Rational Technology column for January 23, 2005.
Over the past week, there was minor tempest in the local IT community. It stemmed from the Philippine Computer Society's "Digital Pinay 2005" competition. The promotional description for the contest promised to "search for the woman who best exemplifies the qualities expected of future women leaders of the Philippine Information and Communications Technology (ICT) industry."
Such a search would otherwise be considered exemplary of enlightened thinking were it not for the entry form that asked for candidates' height, weight, bust, waist, and hip sizes. Further reading of the criteria of the contest revealed that participants would be judged 40% for intelligence and 60% for popularity, beauty, and personality.
It didn't take too long for people in local IT -- both men and women -- to raise a hue and cry over the competition. What, they asked, did a woman's vital statistics have to do with her qualifications as a leader in the IT industry? As of this writing, the organizers of the contest beat a hasty retreat, admitting that someone had goofed on the criteria.
Why were the objections so strenuous? People working deep in technology generally pride themselves on egalitarianism and a meritocracy based on skill and intellect. Sex, race, creed, and financial status ought not to matter, and by and large, in the technology community, they don't. Holding a beauty contest and representing the winner as a paragon of the IT professional runs contrary to these ideals, and is in fact a great step backwards.
Having been in the IT industry for over a decade, I've interacted with women working on technical and managerial roles. Among them: systems engineers, network architects, kernel module developers, applications programmers, support engineers, and technical managers. On the whole, they have been as competent as their male counterparts, and sometimes more so.
Of course, it would be wrong to say that they were the same as men; our brains are wired differently, and correspondingly, our responses and perspectives are also different. But that only made my working experience all the richer.
Yet it's also true that the gender ratio in the technology industry is skewed towards men. Unfortunately, there are no Philippine-specific studies that validate this, so I can only base it on personal experience. Discounting positions in sales, management and education, men outnumber women 3-to-1. Why is this so?
There was an old saw about boys being geared early on towards engineering and the sciences and girls towards softer disciplines, and that this affects the education they pursue. With the ubiquity and accessibility to technology over the past ten years , this is largely irrelevant for the budding generation of engineers and scientists. But if it was true in the past, then this would have some effect on the ratio of the current crop of mid-level and senior technical executives.

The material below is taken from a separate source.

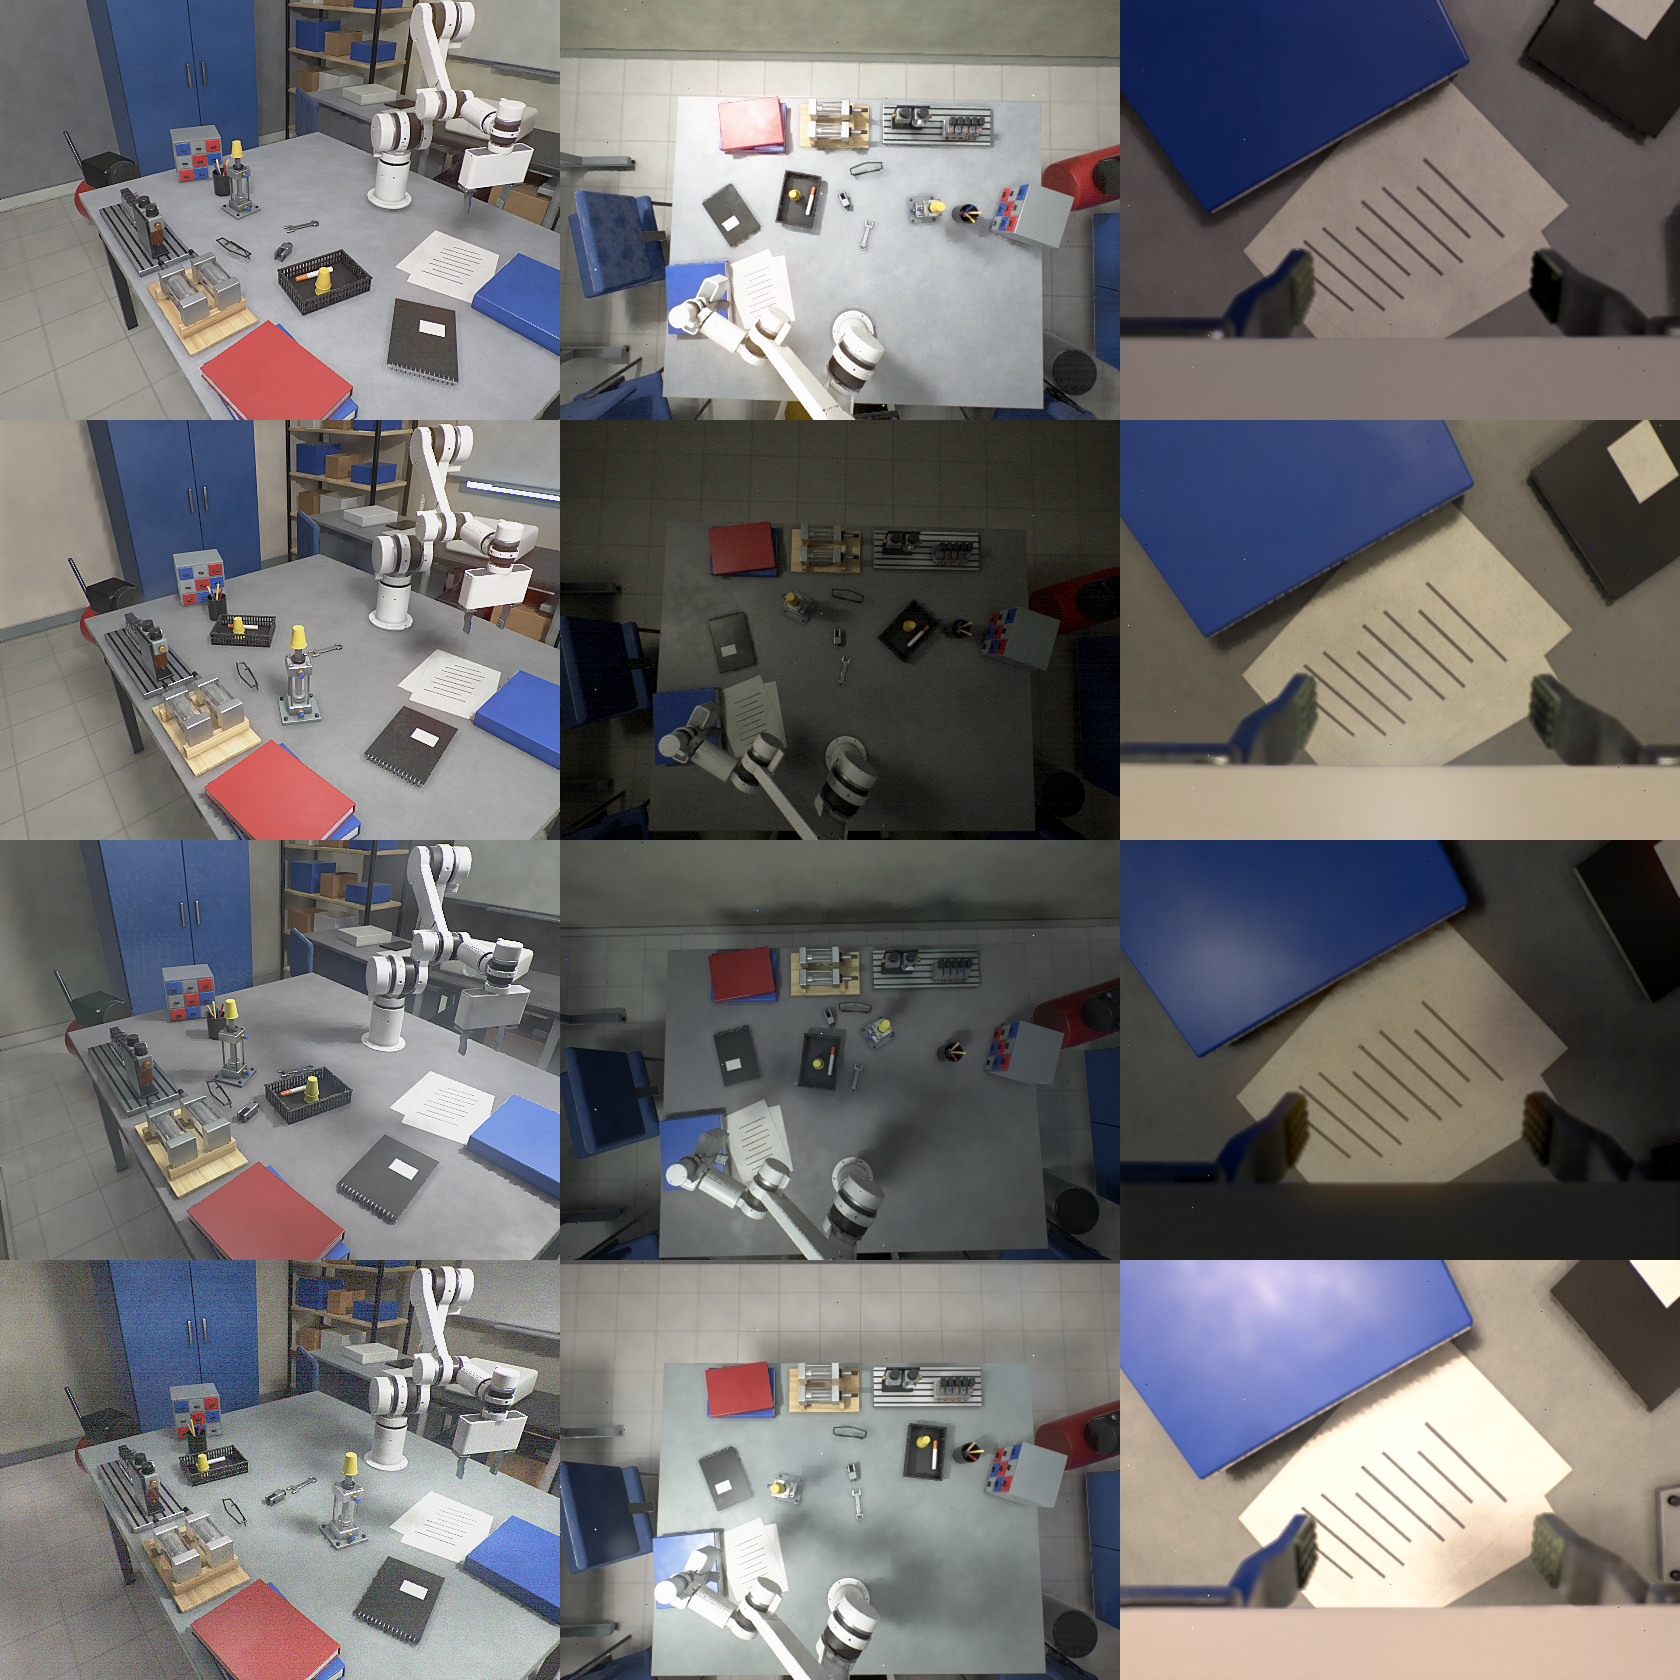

A more tangible hurdle are the issues which continue to affect women in the workplace. Extraneous demands on women are different from the men, and sometimes more stringent. Somewhere along the line, women are confronted with the choice between career and family. The decisions sometimes affect the prospects for advancement. This is a very real problem, but it doesn't have to be.
With the proper support structures in place and with technology as an enabler, it's entirely possible to stave off the false dilemma that is thrust upon them. For example, a network architect or test engineer, using the Internet to collaborate with her colleagues, could benefit from a work-at-home program, thus allowing her balance her work with family duties.
A more insiduous problem, I think, are the misconceptions around technical careers. Complexity breeds specialization and it's quite likely that gender division will once again rear its ugly head here. Justified under the label of a technical career, women could in fact be locked into the fringes of the technology industry. Call center agent comes foremost to mind here.
All these factors lead to precious few positive role models for women in the technology, thus making it more difficult to attract more women into technical careers. I say the industry is the poorer for this. It's a vicious cycle that needs to be broken and soon. To do this requires positive action at the core of the problem: in education, in career management, and in visibility.
And that's more than what a beauty contest or the cover of a technology magazine can provide.